Our passage to Greenland took overnight and part of the following day. Nevertheless there wasn't much downtime. If we weren't taking in the magnificent scenery or watching for wildlife (or eating!), chances are there was an informative and entertaining lecture by the expedition staff.
The staff told us NOT to expect polar bears in Greenland. Well. In this one fjord we saw about a dozen including a mom and her two cubs! Even though you couldn't prove it by us, the polar bear population is declining due to environmental pollution and loss of critical sea ice habitat to warming sea temperatures.
This was our first sighting. Polar bears are well adapted to swim moderate distances, but decreased ice cover in the polar regions is forcing many on long distance trips. The longest documented swim is 426 miles in 9 days without stopping. Such trips are devastating to the bears that survive them.
This seal was tucked away in an ice floe not far from the swimming bear. I don't know if the seal knew about the bear, but if the bear had known about the seal I'm pretty sure he would have made an effort (probably futile) to capture it. The seal laid low for all the time that I watched it.
After leaving the bear in peace we proceeded farther into Nansen Fjord.
Icebergs large & small had calved off the many glaciers. Our goal was to find a place to land and explore.
Weather luck continued. On this particular day storms passed both north and south of us, but we had sunny skies.
In many places glaciers no longer reach the water. This one is a mere shadow of its former self.
The melting of landbound ice contributes to sea level rise and changes the salinity of seawater, which has a devastating effect on marine life.
The ship had enough Zodiacs that all of the passengers could be embarked at once for exploration. We didn't have to take turns.
We never got ashore because of numerous polar bear sightings. There are two bears in this picture although they are quite small due to distance and don't look much different from the rocks, only whiter. Arrows indicate their locations.
Just to prove that I wasn't lying, this image shows a more recognizable bear to the left of the large reddish boulder.
These were not the only bears hanging out on this rocky beach. There were at least two others that I saw and some folks identified more with their binoculars.
Since they were singles we figured that they were males and there was much speculation what might happen if they ran across each other, but they never did. Although polar bears are solitary animals, males may hang out near each other while waiting for sea ice to return.
We got a call from the ship that a mama bear and cubs had been spotted on the opposite side of the fjord, so we high-tailed it over there.
We watched these bears for quite a while as they prowled around the rocks. There is nothing for them to eat here, but polar bears have evolved to endure long periods of fasting. Click to find out more about polar bear dining habits and needs. As the sea ice decreases, however, the bears' reproductive success declines.

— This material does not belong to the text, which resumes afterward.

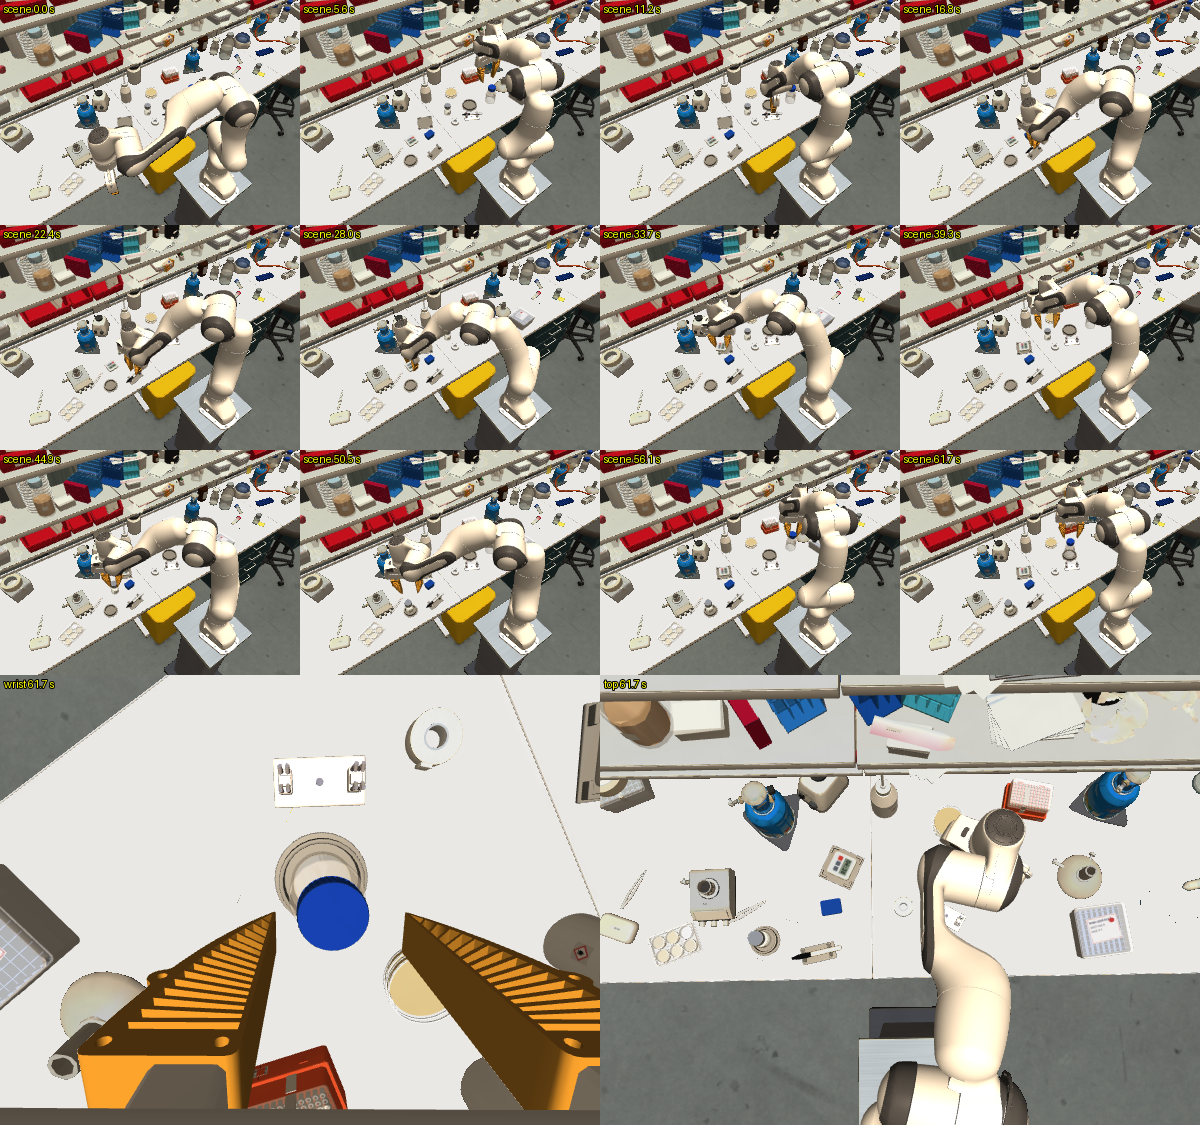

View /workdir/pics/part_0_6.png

This mama and cubs did not look thriving.
We left the bears to their own devices to explore the face of the largest glacier. It is dangerous to get too close because large segments can calve off at any time. Large glaciers are always moving, albeit slowly, and usually groaning more or less loudly.

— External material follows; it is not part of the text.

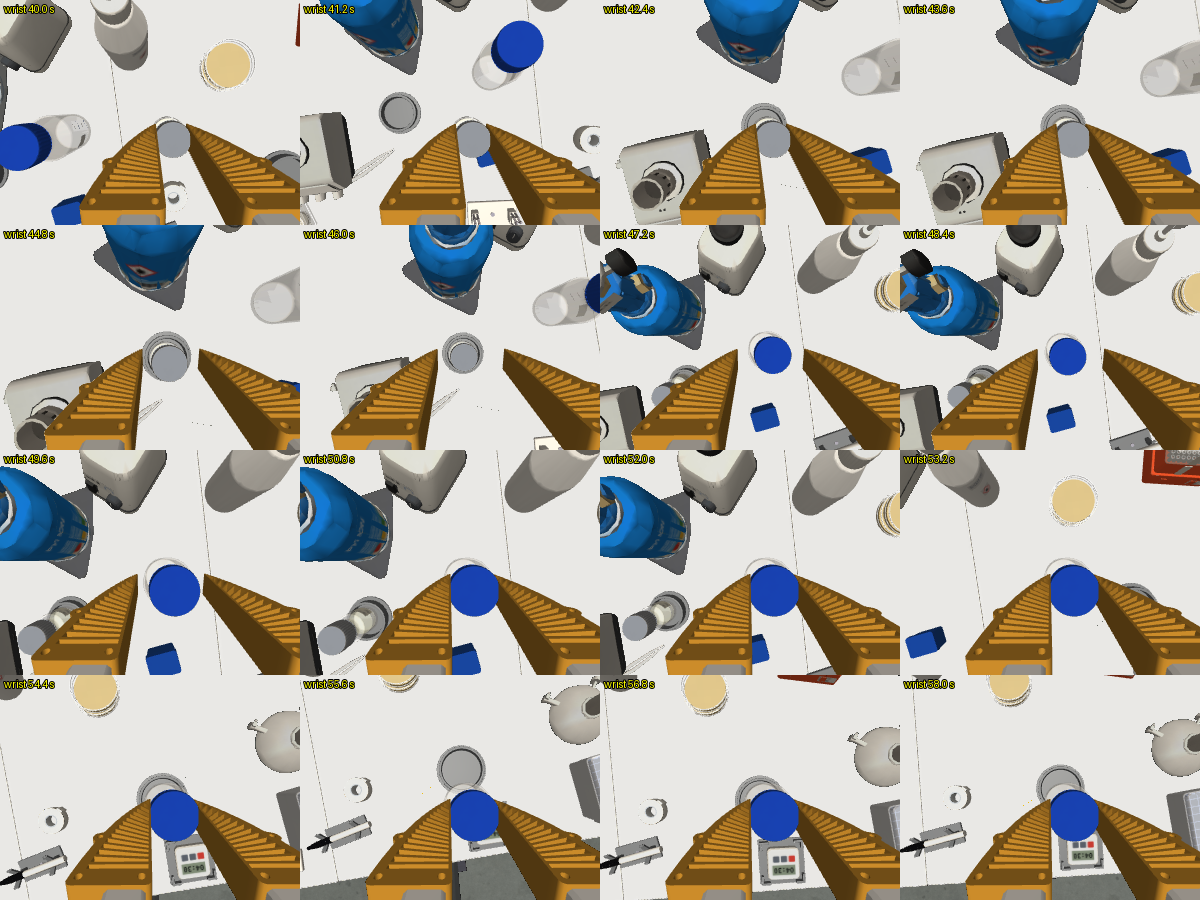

This arch might tempt an unwary boater into danger. It looks enticing, but as we cruised by we heard splashing behind the archway indicating that the glacier was calving.
Our expedition leaders thanked all of us for not being importunate about getting closer to glaciers and bergs and bears. Even smaller bergs could split or turn turtle without warning.
Early in the trip we were "treated" to a video of a boat almost being swamped by a calving glacier. That probably helped to minimize unreasonable "up close & personal" requests!
Most of the icebergs dwarfed our Zodiacs. Some were even larger than the ship.
Nansen Fjord was a majestic introduction to Greenland.